O grave neste caso é a companhia constante da morte a regar nosso jardim. Se guardamos uma flor sem vida no livro, outras brotam, e brotam outras, outras, outras. Mortes constantes e intermináveis germinam nos noticiários e, pior, em nossas relações. Fica difícil encarar a nova vida quando contaminada por tantas perdas a gerar novos e novos e novos lutos. É como se a tarja preta estivesse tatuada sobre a pele, e não disposta na manga da camisa.

Ao mesmo tempo em que me sinto fortalecido, recuso-me em ser conformado. Já me bastam as mortes tantas, passadas, presentes e – o horror! – futuras. Minha vida o corona não levará! Primeiro, porque quero estar vivo. Depois, em ter minha vida de volta ao sobreviver. Ao menos a parte mais importante: os encontros, os abraços, os beijos, o calor da presença, o olho no olho, o brinde, o riso compartilhado, a lágrima consolada, os olhares de cumplicidade, os silêncios parceiros… Vida pulsando em conjunto.
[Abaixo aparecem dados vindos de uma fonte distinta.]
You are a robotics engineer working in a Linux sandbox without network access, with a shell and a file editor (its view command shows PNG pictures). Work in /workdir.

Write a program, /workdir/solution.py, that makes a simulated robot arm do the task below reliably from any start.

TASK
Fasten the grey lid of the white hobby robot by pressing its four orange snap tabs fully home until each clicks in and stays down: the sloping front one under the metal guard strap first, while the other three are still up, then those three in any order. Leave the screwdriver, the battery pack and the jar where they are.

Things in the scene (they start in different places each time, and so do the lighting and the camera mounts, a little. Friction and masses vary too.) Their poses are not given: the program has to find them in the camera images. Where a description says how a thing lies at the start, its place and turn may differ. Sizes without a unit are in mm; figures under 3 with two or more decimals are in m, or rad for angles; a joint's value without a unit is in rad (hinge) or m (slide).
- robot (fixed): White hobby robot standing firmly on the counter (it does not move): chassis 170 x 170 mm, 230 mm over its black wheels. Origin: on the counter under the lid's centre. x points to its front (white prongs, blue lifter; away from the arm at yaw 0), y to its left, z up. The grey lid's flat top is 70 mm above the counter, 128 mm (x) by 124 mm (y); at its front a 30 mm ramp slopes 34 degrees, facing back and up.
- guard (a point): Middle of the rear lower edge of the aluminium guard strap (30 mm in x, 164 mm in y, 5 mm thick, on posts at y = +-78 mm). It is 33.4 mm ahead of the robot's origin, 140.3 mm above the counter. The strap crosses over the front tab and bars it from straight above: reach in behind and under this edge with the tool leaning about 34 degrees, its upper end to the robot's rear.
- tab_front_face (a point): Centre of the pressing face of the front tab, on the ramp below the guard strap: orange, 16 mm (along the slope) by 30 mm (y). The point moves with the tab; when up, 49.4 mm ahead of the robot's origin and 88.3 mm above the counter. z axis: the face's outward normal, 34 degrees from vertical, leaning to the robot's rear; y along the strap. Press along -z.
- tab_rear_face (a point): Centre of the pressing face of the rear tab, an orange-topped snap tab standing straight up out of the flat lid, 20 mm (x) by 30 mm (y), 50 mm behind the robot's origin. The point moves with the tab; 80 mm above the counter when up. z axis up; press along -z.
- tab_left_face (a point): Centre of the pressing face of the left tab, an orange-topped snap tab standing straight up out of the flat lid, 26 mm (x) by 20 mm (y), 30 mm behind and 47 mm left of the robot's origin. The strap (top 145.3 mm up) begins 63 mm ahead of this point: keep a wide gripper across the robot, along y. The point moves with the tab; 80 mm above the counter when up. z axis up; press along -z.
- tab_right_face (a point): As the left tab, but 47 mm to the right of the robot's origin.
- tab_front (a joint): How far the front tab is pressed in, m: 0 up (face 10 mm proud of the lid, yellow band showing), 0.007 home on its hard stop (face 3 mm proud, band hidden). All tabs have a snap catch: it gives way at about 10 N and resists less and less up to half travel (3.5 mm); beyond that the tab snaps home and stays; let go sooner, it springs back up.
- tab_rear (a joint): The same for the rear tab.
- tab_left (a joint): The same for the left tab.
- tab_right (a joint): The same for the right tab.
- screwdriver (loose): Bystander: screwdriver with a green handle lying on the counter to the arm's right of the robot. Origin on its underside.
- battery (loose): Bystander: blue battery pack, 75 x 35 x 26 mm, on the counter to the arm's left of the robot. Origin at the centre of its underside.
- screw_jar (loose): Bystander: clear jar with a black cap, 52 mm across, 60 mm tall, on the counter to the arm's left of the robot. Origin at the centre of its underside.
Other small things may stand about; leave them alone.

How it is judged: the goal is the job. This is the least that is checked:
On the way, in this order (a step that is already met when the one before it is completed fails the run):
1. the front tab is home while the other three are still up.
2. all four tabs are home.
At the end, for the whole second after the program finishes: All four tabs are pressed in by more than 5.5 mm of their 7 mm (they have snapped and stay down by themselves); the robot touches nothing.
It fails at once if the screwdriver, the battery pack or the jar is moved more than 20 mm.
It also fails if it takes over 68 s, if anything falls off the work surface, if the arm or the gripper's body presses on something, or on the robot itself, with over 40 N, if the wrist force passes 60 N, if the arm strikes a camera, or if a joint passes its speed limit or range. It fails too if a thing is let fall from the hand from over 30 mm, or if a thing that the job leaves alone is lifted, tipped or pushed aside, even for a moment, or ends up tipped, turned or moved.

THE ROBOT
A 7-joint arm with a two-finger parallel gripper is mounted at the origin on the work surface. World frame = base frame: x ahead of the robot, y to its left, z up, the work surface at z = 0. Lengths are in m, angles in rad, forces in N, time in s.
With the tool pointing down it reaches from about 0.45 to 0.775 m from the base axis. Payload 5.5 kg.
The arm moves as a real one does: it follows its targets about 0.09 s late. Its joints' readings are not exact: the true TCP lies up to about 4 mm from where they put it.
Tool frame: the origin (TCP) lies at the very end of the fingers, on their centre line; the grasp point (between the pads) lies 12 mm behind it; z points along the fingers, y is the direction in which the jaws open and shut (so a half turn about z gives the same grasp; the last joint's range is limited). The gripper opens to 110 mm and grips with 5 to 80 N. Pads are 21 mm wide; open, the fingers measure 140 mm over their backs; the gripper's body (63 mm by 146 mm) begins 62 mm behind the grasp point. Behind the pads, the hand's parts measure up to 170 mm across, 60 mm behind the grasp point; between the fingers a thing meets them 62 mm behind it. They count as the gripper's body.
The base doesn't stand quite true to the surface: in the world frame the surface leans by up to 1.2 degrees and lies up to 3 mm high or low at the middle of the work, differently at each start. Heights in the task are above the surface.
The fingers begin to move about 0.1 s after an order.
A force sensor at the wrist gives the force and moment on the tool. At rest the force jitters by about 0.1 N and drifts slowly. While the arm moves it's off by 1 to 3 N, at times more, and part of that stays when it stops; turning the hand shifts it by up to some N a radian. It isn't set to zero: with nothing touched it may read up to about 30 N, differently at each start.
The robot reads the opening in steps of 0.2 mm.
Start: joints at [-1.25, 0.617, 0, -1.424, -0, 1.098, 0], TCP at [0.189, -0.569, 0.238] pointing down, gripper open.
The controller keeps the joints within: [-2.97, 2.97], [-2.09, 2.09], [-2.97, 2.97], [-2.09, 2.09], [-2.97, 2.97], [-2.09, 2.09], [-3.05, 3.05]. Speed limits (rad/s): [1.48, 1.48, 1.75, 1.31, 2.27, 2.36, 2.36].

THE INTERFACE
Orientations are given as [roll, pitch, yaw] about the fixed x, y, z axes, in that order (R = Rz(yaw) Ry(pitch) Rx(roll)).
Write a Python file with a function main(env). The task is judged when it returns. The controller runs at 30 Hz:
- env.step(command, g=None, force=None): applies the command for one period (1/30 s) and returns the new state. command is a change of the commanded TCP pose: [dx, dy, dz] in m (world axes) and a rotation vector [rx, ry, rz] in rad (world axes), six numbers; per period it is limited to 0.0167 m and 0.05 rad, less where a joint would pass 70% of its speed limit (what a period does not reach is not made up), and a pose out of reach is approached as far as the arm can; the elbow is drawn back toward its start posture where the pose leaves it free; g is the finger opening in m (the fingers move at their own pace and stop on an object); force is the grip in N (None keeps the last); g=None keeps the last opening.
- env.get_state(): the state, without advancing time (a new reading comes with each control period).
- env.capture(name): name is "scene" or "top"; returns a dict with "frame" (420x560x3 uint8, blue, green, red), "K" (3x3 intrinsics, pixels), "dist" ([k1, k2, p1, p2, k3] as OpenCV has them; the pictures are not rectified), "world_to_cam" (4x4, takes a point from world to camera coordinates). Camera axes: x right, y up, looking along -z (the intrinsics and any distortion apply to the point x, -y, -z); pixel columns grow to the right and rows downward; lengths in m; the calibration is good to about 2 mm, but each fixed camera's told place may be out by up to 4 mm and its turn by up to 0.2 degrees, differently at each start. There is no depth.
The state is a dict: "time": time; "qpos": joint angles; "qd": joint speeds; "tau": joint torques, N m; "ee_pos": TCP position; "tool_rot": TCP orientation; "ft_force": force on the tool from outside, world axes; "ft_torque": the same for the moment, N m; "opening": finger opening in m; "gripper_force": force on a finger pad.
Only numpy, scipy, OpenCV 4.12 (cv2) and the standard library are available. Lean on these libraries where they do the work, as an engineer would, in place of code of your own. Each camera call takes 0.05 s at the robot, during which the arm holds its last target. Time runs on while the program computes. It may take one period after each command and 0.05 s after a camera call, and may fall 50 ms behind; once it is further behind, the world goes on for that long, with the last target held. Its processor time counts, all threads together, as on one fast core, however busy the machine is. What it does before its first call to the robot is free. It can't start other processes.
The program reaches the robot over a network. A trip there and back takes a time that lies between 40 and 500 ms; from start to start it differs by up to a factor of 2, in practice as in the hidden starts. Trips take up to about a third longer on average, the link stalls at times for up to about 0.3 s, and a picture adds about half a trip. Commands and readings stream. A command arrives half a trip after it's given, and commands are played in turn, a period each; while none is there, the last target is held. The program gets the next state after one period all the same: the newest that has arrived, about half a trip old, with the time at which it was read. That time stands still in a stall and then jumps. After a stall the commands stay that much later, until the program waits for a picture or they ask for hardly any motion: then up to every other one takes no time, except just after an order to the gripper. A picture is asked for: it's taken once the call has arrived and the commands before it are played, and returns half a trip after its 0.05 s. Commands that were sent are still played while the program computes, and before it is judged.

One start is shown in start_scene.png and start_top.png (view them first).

Então, em breve, colher a definitiva flor do isolamento social e depositá-la com carinho e respeito em um livro para, do circunstancial, guardar lembranças. Sim, também foi o isolamento nossa vida. Vida resistente e solidária. Vida possível. Vida sem a morte como rega, regra, régua. Por este ideal que, todos os dias, sempre e sem recuar, luto.